II.2.2.2.1 Origines implicites de la pensée évolutionnaire

Sans doute, il est particulièrement difficile de chercher la première mention qui est faite de la théorie évolutionnaire dans la littérature économique. Cependant, certaines inspirations biologiques (encore sans l’adjectif « évolutionnaires ») sont apparues dans l’école historique allemande d’après Hodgson (1998) ou Foster et Metcalf (2001) encore avant Darwin. Les adhérents de cette école ont essayé de comparer des attributs entre organisme biologique et organisme social. Cette école a discerné des méthodes et taxonomies qui ont rendu possible de saisir les spécificités de l’évolution historique (Hodgson, 2003b) et l’importance du changement économique (Mayhew, 1988).

Un peu plus tard, on peut identifier une autre origine implicite, dans l’école historique britannique où de nombreux auteurs se sont intéressés à l’évolution dans des travaux souvent interdisciplinaires. Leur importance est accentuée par le fait qu’ils ont aussi influencé Darwin. On peut y classer aussi Hume (1711-1776) qui s’intéressait, entre autres, à la théorie de l’évolution d’éthique, des institutions et des conventions sociales. Par ces idées il a influencé beaucoup de ses contemporains et successeurs. Smith (1723-1790) a discuté avec lui ses idées et il a apporté beaucoup de suggestions issues des sciences économiques à Darwin et à sa théorie. Ce sont surtout les lois décrivant l’accumulation de la richesse dans l’ouvrage publié en 1776 : « An Inquiry into the Nature and Causes of the Wealth of Nations », qui ont saisi Darwin (Fonseca, Ussher, 2003). Henri Milne-Edwards (1800-1885), un biologiste français, a servi d’intermédiaire dans le transfert des idées entre Smith et Darwin (Niman, 1991). Il était influencé surtout par les réflexions de Smith concernant la division du travail.

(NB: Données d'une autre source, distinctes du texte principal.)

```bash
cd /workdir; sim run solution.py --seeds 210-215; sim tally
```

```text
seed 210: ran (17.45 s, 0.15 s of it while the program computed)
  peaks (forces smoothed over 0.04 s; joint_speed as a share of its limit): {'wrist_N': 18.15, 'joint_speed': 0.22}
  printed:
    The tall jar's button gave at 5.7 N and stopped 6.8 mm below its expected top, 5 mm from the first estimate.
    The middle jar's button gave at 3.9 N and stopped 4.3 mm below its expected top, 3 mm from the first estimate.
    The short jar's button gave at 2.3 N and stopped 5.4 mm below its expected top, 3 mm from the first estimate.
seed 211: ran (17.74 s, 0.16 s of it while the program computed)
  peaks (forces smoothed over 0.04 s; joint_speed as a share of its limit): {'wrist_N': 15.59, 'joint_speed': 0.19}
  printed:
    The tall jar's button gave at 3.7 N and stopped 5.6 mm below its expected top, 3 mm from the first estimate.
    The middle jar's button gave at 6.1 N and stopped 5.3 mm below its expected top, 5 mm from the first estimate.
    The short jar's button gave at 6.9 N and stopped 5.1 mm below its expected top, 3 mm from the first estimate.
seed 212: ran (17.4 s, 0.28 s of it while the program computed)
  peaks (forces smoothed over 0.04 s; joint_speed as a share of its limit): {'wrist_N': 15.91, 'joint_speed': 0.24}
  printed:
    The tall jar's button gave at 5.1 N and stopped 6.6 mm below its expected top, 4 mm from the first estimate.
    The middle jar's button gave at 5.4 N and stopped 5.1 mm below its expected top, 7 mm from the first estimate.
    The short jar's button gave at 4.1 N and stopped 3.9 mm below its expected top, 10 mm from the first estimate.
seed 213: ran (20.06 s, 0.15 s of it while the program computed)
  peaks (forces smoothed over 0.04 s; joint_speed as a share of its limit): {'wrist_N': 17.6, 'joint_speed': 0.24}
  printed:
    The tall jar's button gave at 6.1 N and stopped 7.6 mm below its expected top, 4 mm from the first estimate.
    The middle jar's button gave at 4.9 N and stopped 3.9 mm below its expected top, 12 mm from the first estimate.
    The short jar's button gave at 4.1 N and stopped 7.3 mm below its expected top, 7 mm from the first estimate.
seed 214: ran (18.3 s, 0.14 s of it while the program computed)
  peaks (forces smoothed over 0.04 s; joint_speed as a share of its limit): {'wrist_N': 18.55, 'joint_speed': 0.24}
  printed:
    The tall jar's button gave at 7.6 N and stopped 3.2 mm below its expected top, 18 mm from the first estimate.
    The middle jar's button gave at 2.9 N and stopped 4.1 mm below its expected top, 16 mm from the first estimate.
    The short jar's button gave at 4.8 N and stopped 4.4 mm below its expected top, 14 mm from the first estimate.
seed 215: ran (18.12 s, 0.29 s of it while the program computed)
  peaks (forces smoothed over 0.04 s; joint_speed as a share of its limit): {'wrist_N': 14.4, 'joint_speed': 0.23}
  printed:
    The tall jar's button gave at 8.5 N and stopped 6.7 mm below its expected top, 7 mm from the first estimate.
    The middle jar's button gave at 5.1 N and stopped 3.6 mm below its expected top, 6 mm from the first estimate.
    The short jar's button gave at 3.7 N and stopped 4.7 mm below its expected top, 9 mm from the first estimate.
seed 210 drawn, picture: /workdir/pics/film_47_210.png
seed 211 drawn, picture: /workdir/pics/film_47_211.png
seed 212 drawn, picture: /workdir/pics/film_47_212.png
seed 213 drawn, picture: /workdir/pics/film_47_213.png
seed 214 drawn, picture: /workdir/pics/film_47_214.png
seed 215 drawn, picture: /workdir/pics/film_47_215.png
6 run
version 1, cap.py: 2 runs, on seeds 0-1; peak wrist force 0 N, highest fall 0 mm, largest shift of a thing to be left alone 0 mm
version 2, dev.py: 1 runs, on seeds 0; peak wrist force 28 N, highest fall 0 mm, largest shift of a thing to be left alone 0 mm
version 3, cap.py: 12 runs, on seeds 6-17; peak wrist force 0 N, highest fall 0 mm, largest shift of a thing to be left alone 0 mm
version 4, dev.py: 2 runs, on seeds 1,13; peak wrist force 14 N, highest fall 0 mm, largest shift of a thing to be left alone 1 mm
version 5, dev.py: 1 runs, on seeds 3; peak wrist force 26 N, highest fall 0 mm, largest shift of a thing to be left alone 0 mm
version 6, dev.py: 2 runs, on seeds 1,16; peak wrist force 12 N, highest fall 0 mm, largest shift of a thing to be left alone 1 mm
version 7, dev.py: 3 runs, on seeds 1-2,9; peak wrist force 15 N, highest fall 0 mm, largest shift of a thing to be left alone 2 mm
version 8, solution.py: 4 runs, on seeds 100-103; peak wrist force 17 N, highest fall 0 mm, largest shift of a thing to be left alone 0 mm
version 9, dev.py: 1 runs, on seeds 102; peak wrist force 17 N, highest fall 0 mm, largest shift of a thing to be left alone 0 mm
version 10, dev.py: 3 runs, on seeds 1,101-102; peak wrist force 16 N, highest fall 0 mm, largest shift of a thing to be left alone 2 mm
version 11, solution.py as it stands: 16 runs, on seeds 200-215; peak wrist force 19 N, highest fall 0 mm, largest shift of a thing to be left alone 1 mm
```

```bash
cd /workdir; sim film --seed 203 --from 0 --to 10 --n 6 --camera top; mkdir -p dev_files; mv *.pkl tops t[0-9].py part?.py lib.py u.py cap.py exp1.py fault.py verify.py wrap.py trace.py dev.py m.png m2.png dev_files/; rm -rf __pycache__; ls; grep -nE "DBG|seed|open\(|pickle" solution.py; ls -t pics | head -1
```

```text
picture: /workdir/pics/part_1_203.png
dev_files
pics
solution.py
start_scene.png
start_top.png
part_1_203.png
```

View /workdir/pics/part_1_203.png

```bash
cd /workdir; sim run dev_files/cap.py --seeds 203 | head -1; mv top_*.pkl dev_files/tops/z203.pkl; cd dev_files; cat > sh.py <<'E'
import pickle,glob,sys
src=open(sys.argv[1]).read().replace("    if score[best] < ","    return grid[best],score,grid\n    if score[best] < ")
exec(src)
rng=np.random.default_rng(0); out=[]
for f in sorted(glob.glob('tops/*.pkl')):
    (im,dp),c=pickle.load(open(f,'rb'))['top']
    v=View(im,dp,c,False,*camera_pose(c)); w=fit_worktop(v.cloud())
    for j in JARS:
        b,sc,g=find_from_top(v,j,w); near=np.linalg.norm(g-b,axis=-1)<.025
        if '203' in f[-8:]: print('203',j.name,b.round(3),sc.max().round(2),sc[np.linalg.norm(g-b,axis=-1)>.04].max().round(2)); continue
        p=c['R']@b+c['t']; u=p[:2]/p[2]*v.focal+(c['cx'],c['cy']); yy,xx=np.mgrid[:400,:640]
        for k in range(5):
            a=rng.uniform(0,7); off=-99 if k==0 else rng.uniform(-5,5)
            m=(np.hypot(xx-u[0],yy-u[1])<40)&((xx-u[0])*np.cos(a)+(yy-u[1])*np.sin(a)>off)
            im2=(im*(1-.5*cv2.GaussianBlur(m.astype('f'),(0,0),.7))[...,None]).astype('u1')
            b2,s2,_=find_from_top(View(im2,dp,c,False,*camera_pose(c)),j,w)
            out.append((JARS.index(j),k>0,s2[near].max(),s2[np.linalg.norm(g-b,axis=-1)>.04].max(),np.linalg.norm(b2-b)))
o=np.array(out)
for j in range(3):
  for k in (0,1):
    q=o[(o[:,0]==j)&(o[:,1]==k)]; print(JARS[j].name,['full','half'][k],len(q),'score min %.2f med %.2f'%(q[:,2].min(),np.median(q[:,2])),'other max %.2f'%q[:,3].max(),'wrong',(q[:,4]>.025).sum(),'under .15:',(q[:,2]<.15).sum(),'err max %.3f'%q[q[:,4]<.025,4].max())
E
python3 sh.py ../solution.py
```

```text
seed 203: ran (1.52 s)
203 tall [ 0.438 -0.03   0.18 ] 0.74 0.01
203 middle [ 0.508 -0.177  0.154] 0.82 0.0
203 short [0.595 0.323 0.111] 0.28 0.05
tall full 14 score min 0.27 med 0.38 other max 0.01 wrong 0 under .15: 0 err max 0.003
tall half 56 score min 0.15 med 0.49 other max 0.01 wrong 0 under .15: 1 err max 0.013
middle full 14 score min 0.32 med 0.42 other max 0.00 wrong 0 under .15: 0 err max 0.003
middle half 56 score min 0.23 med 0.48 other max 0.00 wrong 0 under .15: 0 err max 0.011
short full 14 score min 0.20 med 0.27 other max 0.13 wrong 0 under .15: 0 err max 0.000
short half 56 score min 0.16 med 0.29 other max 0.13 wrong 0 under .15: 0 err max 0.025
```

On peut constater qu’un autre économiste Thomas Malthus (1766-1834) a influencé Darwin directement. Dans son ouvrage « Essay on the Principle of Population »de 1798, Malthus a cherché les causes de la pauvreté et de la faim. Il a observé que les plantes et les animaux ont un niveau de reproduction supérieur à leur niveau de survie et que la même chose est valable pour l’homme si sa population n’est pas contrôlée (Leakey, 1989). Tandis que la population humaine croît de façon géométrique, la croissance des ressources est arithmétique. Une cause principale de cet état est d’après lui la volonté de Dieu qui ainsi protège l’homme contre la paresse, ce que s’efforce de montrer la citation suivante : « Had population and food increased in the same ratio, it is probable that man might never have emerged from the savage state. » (Malthus, 1798, p. 349, In: Young, 1969, p. 117).